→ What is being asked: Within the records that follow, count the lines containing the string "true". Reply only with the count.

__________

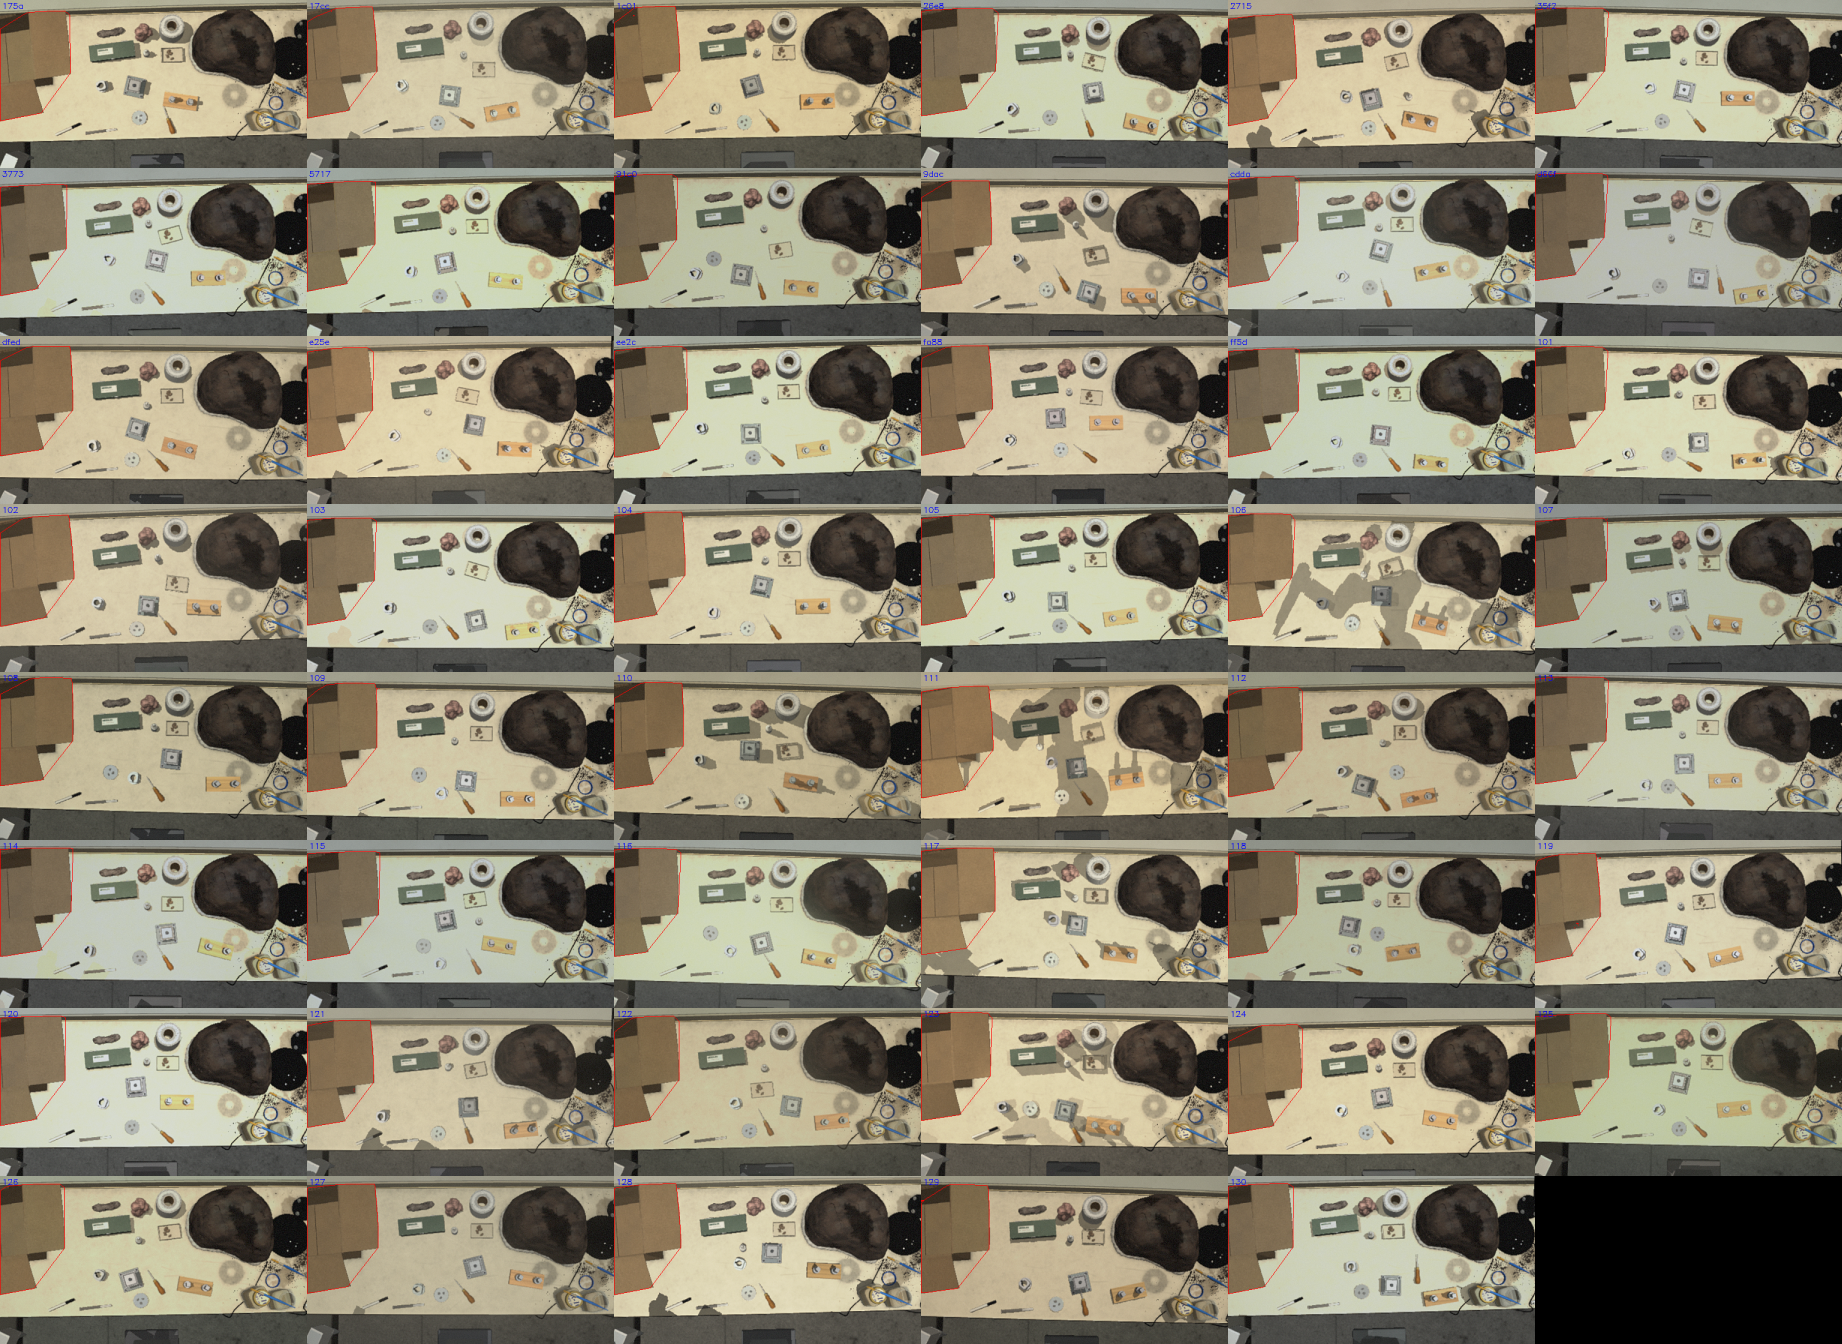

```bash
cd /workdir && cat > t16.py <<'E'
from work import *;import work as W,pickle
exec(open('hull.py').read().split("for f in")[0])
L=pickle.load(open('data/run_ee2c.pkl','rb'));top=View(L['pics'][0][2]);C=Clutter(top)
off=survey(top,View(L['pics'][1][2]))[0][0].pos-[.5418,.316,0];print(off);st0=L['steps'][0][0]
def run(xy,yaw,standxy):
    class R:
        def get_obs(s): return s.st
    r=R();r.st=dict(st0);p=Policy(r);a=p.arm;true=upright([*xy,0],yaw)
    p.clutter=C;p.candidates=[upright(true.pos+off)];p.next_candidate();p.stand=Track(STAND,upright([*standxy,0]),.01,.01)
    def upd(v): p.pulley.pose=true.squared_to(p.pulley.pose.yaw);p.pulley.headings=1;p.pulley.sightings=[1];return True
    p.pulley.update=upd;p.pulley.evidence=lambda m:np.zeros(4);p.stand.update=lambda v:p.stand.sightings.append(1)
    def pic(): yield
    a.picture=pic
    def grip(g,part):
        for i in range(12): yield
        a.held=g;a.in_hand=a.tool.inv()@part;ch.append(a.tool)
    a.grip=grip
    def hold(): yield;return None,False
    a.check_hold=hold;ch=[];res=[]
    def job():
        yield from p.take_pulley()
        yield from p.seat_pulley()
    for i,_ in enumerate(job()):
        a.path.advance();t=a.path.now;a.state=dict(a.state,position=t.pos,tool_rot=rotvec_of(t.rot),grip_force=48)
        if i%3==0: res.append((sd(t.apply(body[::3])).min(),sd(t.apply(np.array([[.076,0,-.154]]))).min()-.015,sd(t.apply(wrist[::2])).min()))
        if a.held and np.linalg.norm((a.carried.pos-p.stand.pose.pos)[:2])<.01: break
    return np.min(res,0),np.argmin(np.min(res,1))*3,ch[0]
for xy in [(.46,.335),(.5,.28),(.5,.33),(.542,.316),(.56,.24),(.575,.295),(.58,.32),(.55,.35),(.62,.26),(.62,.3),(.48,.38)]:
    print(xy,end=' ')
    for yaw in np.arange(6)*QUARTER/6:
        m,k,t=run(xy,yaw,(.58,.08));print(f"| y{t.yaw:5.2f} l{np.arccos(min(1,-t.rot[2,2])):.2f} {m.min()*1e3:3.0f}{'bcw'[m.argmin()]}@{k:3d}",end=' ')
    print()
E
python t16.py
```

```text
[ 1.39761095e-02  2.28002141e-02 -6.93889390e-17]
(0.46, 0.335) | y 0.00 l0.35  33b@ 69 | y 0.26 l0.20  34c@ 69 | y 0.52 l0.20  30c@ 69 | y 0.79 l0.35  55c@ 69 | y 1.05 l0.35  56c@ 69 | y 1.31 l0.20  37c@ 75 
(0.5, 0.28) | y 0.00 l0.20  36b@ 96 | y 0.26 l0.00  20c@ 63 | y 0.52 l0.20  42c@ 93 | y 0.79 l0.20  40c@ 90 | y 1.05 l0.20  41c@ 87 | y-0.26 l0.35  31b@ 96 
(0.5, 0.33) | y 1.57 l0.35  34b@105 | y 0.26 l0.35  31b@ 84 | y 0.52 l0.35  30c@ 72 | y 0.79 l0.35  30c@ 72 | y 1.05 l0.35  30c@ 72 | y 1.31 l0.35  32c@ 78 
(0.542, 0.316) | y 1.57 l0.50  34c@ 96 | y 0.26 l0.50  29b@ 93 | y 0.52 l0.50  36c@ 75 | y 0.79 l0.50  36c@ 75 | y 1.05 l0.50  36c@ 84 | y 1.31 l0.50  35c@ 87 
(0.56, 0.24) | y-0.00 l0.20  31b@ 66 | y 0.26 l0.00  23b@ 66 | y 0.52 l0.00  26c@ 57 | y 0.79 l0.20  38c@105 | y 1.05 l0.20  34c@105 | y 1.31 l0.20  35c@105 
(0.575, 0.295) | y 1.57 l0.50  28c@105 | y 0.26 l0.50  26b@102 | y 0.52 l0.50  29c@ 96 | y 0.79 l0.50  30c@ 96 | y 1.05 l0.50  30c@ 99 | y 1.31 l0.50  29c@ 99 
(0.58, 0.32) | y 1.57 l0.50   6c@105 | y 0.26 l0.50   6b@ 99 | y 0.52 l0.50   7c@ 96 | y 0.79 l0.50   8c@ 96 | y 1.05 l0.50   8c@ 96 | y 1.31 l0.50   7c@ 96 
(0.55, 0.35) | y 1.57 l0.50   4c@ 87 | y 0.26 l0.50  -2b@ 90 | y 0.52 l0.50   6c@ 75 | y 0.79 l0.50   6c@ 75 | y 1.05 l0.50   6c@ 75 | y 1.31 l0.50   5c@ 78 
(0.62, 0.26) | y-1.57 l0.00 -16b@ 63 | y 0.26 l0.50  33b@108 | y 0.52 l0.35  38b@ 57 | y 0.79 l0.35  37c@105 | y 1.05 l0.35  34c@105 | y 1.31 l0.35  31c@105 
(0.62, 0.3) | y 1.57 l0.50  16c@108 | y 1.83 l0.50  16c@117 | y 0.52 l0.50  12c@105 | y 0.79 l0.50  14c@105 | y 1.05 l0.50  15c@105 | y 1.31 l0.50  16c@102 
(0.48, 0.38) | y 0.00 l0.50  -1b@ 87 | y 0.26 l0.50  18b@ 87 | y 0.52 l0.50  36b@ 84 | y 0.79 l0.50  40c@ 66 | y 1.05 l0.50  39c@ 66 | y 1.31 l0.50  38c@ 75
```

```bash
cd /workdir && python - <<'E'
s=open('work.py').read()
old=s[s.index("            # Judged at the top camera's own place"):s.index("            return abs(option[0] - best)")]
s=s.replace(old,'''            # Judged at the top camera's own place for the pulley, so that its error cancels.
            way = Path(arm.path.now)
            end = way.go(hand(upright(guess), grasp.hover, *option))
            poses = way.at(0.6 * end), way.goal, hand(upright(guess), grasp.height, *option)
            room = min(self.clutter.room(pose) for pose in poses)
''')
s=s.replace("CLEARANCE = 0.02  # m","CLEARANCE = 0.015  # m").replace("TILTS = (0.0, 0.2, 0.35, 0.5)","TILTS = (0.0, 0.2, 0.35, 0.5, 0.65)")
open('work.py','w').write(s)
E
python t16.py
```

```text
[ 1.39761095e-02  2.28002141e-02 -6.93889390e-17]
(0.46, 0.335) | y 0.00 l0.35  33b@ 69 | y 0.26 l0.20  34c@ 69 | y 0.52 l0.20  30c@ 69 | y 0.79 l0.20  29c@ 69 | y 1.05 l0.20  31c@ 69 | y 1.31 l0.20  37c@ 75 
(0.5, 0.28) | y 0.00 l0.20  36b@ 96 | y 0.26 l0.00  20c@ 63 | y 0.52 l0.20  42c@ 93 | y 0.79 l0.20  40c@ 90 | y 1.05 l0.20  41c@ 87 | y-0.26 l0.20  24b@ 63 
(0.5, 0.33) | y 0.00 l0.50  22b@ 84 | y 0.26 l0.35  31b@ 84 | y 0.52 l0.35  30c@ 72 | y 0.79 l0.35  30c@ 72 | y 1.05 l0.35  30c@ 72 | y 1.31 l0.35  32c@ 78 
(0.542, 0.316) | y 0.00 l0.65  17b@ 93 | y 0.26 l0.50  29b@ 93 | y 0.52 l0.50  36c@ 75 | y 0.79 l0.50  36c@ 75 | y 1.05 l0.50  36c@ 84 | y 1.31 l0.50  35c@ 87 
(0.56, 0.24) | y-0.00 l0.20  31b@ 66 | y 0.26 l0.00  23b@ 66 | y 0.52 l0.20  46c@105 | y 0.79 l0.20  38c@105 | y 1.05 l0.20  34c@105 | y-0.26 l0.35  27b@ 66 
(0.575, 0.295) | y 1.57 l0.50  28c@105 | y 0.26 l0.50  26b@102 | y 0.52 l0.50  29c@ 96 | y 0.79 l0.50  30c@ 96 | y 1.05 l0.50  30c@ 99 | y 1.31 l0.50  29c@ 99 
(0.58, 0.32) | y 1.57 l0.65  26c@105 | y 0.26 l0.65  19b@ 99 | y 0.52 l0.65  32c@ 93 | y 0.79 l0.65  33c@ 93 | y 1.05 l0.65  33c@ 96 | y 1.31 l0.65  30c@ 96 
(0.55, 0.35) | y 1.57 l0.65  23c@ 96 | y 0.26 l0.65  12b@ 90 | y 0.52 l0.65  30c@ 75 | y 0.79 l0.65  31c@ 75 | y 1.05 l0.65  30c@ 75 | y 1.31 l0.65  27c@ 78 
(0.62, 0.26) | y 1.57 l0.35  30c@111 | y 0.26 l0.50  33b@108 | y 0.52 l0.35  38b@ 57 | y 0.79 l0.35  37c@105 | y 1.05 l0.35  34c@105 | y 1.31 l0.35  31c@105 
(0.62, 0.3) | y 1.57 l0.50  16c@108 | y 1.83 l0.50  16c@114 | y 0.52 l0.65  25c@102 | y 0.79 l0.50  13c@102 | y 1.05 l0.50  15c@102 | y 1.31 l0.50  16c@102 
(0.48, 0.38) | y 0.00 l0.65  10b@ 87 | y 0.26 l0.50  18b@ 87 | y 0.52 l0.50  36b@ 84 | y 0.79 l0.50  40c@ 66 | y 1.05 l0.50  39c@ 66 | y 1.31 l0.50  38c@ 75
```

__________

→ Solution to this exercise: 3